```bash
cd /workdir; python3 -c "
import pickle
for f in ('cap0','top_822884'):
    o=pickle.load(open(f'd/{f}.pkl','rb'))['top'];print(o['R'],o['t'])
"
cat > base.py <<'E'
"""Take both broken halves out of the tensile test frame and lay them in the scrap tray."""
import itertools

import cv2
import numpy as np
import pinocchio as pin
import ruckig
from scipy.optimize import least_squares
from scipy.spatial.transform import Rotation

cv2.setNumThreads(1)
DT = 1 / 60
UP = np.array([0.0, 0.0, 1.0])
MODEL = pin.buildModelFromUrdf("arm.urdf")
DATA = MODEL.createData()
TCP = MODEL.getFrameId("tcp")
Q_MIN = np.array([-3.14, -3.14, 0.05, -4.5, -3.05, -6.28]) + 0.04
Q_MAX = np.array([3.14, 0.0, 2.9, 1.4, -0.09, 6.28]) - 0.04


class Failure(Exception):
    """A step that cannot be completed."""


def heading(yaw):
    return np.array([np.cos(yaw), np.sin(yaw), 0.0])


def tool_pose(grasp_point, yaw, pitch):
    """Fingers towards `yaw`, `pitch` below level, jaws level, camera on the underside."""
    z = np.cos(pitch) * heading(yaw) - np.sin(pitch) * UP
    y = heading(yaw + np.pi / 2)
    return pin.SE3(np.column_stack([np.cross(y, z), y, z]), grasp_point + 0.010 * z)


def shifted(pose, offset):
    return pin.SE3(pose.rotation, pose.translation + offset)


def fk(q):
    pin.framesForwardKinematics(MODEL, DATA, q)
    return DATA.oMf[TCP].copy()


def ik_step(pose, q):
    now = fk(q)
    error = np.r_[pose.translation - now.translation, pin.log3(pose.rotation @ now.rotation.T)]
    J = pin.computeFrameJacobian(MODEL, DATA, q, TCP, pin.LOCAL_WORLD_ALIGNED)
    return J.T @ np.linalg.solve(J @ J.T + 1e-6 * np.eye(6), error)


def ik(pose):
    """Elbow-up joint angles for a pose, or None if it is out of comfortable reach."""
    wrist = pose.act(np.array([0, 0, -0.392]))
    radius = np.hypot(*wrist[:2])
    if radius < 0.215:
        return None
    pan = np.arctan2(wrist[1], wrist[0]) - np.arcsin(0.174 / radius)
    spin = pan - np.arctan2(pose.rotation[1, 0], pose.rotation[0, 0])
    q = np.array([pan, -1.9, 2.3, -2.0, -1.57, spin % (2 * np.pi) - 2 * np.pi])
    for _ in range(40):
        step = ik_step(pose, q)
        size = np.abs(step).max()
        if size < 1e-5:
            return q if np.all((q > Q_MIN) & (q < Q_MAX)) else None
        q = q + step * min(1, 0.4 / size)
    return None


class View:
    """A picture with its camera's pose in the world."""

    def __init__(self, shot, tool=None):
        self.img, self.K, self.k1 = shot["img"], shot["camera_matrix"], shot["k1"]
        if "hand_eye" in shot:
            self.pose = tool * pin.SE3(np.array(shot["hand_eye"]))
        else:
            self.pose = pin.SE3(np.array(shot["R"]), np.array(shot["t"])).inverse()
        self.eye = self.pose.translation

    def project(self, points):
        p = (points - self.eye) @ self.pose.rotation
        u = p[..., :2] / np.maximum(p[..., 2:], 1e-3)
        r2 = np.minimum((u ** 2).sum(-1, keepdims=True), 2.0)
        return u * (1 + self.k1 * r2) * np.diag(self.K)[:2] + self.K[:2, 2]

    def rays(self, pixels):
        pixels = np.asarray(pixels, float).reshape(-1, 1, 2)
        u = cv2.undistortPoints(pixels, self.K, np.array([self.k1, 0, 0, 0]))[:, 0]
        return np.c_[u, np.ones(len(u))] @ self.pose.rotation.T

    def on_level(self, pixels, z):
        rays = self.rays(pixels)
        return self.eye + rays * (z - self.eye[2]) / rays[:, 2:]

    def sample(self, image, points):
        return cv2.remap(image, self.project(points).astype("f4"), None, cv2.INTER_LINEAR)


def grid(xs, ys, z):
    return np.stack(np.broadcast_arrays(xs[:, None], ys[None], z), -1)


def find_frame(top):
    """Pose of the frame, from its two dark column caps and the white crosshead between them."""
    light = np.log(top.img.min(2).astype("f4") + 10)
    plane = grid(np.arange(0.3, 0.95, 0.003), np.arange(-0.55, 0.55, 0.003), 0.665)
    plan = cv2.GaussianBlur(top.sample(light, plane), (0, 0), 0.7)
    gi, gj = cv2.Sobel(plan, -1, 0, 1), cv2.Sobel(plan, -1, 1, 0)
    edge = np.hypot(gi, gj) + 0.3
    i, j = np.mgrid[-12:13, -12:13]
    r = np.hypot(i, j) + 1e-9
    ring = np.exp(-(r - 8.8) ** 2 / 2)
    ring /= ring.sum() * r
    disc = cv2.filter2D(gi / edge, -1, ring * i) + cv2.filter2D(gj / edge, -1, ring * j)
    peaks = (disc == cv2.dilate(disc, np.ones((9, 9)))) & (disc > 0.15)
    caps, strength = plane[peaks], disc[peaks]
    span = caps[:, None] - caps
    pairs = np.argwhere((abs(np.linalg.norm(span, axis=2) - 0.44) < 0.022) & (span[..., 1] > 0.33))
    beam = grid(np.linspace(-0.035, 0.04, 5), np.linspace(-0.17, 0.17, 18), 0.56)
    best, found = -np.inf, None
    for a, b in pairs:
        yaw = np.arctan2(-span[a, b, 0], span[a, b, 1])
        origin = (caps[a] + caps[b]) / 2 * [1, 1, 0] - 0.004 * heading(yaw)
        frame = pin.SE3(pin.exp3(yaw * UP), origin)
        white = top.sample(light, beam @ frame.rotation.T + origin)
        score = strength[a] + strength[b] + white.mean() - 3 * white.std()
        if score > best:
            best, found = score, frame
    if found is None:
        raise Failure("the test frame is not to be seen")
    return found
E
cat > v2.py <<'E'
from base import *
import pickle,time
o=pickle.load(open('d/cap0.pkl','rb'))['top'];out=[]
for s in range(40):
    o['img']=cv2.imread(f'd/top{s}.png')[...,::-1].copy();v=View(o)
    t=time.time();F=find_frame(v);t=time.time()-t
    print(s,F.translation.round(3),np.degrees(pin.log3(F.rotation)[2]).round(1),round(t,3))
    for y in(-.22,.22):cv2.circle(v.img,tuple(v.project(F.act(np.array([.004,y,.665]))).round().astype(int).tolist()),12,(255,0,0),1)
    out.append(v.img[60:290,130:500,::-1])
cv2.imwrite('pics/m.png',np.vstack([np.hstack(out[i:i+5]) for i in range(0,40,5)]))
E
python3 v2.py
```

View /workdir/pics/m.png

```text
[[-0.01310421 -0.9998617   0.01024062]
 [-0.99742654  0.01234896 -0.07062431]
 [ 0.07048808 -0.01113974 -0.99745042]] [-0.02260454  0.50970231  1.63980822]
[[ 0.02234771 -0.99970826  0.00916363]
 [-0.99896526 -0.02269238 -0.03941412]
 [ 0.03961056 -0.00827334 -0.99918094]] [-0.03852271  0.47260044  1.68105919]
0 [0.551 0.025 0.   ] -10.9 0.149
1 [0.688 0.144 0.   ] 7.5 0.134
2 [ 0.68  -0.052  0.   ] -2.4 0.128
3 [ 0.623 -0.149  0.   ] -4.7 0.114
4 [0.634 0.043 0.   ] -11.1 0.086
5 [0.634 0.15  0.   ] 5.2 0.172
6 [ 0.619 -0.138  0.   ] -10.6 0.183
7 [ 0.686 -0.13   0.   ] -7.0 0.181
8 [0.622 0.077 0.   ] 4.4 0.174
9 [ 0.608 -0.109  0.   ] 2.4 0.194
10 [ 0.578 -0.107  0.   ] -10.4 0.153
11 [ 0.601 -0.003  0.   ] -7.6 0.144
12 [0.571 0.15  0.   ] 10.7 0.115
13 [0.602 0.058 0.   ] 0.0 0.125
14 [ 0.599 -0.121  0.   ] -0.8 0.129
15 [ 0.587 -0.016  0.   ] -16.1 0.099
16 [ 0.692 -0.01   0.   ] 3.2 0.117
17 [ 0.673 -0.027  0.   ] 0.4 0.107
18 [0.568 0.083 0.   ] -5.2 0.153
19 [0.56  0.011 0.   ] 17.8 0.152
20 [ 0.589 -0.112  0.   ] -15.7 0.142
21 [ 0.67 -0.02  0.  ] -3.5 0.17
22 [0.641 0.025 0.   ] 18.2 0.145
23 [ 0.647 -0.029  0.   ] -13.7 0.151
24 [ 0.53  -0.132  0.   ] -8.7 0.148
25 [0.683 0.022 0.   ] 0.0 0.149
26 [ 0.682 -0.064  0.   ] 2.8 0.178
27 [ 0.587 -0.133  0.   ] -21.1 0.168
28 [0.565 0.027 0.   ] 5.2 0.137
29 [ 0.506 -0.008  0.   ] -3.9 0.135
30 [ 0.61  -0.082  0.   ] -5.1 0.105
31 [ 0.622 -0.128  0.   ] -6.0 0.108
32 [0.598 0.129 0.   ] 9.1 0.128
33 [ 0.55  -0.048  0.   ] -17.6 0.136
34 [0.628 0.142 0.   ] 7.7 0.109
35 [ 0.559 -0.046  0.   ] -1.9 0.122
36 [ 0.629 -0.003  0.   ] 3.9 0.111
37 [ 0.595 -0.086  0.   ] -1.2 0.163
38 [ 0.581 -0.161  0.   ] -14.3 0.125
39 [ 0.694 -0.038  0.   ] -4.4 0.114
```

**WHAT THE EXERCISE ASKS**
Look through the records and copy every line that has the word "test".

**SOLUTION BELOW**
"""Take both broken halves out of the tensile test frame and lay them in the scrap tray."""
        raise Failure("the test frame is not to be seen")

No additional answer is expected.